The Rose Inc., doing business as The Rose Investment Management, adopts this code of ethics as a guideline for employees in the conduct of its daily business.
The Rose Inc. affirms a fiduciary standard of service placing the firm’s clients’ economic interest first. The firm owes its clients a duty of undivided loyalty placing our client’s interest ahead of that of the firm or its employees.
For the purpose of this code, ethical conduct and business practice are understood as a standard of performance that exceeds compliance with rules and regulations. Ethical conduct in this sense accepts a requirement to perform in a manner that complies with the ‘spirit’ or intent of a rule as well as the more literal sense of the ‘letter’ of the law. In this regard, The Rose Inc. functions as a steward of client investments, information, goals and trust.
- This code of ethics requires The Rose Inc., its owners and employees to comply with all applicable federal and state securities laws and attendant regulations. Compliance with these regulations and the firm’s code is mandatory.
- The code prohibits all personnel from engaging in fraudulent, manipulative or deceptive conduct in connection with personal trading of any securities that are held by The Rose Inc. and in client accounts.
- No person subject to the code will engage in an outside business activity without prior disclosure and approval from the appropriate supervisory personnel.
- All persons subject to the code will file an acknowledgement of receipt of the code and agree to abide by its provisions.
- All investment personnel are prohibited from receiving any gift or other thing of more than de minimis value from any person or entity that does business with, or on behalf of the firm.
- The personal trading rules and restrictions delineated below must be adhered to strictly.
Personal Trading
- Employees are permitted to maintain personal securities accounts. The firm maintains records of the personal transactions in all accounts of the firm, its owners and employees. Duplicate or original statements and confirmation are kept on file by the Compliance Officer and maintained as part of the books and records of the firm.
All transactions must contain the following information:
- Name, ticker symbol or CUSIP, number of shares or dollar amount of the security involved.

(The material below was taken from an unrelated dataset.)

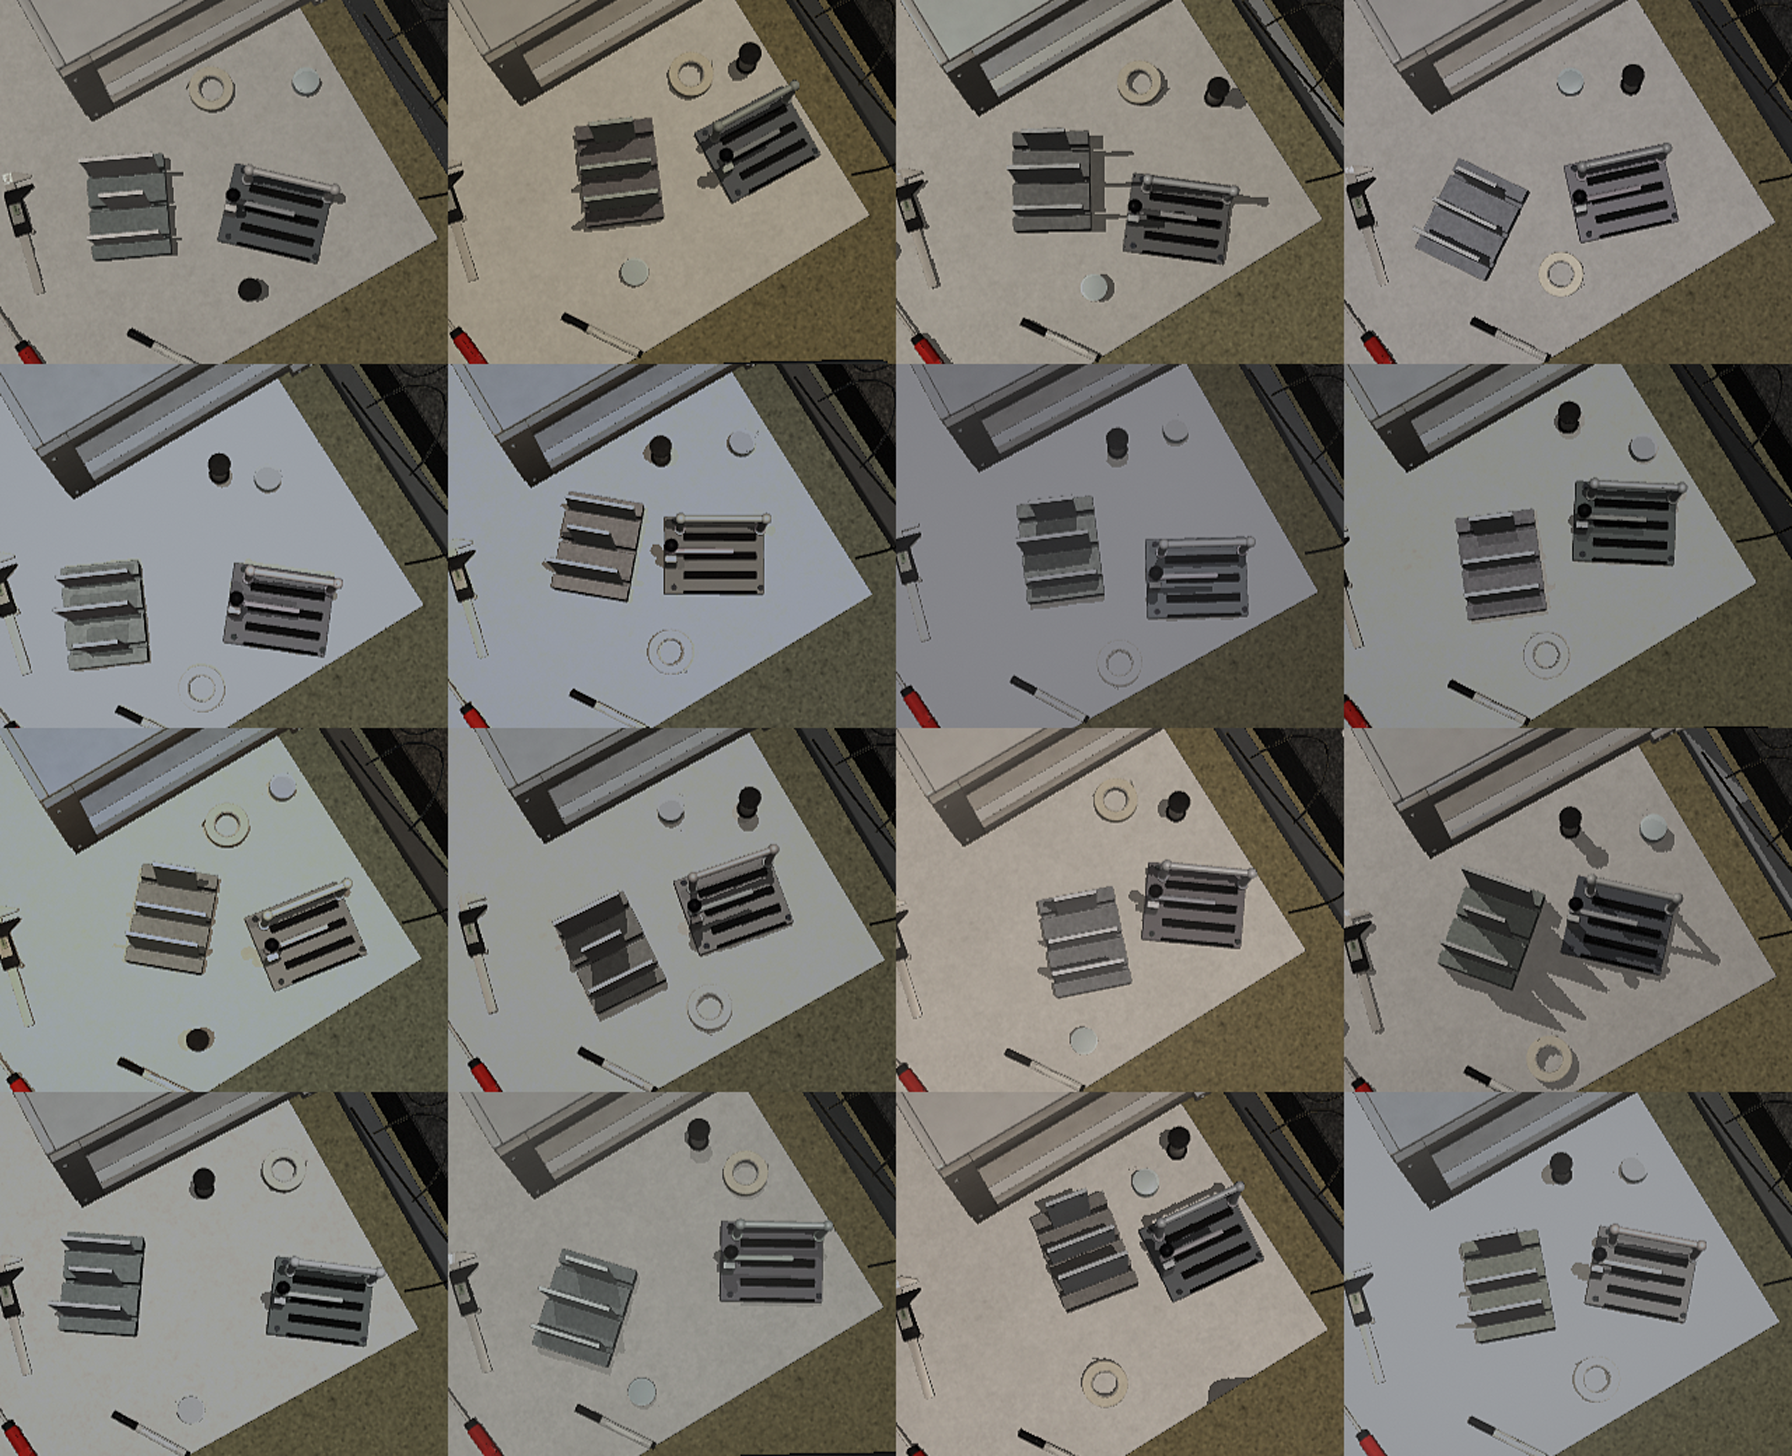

- An explanation of the purchase or sale, relative to its applicability to client holdings or potential holdings.
- Date of the transaction.
- Nature of the transaction, i.e. purchase or sale.
- Names of the executing broker/dealer or custodian.
- All personal securities transactions, including ETFs are covered and must be pre-cleared with the firm’s Compliance Officer. Transactions in direct obligations of the US Government, Agency or corporate bonds, bank CDs, open-ended mutual funds and money market funds need not be pre-cleared.
- An initial holdings report must be provided within 10 days of hire and the information must be current as of no more than 45 days prior to the date of hire. This requirement applies to all personnel.
- Personnel must document and disclose gifts or entertainment in excess of a ‘de minimis’ amount defined for these purposes as greater than $100.00 for each individual, couple, from any person or entity that does business or seeks to do business with the firm.
- Personnel must notify the firm when they open a brokerage account and arrange for duplicate confirmations and statements to be sent to the firm’s compliance officer.
- Personnel must certify annually as to their understanding and compliance with the firm’s code of ethics.
- All employee holdings and transactions are reviewed periodically by the Compliance officer.
Recordkeeping
The firm keeps copies on file of its code of ethics, written acknowledgement of receipt of the code, records of violations of the code and records of action taken as a result of violations.
Insider Trading
Given the size of the firm and the nature of its customer base, it is not likely that personnel will encounter ‘insider’ information. However, the firm’s policy prohibits any employee from acting upon, misusing or disclosing any material non-public information, known as insider information.
Any employee who thinks they may have received non-public information from a friend, business associate, or acquaintance must immediately report that finding to the compliance officer.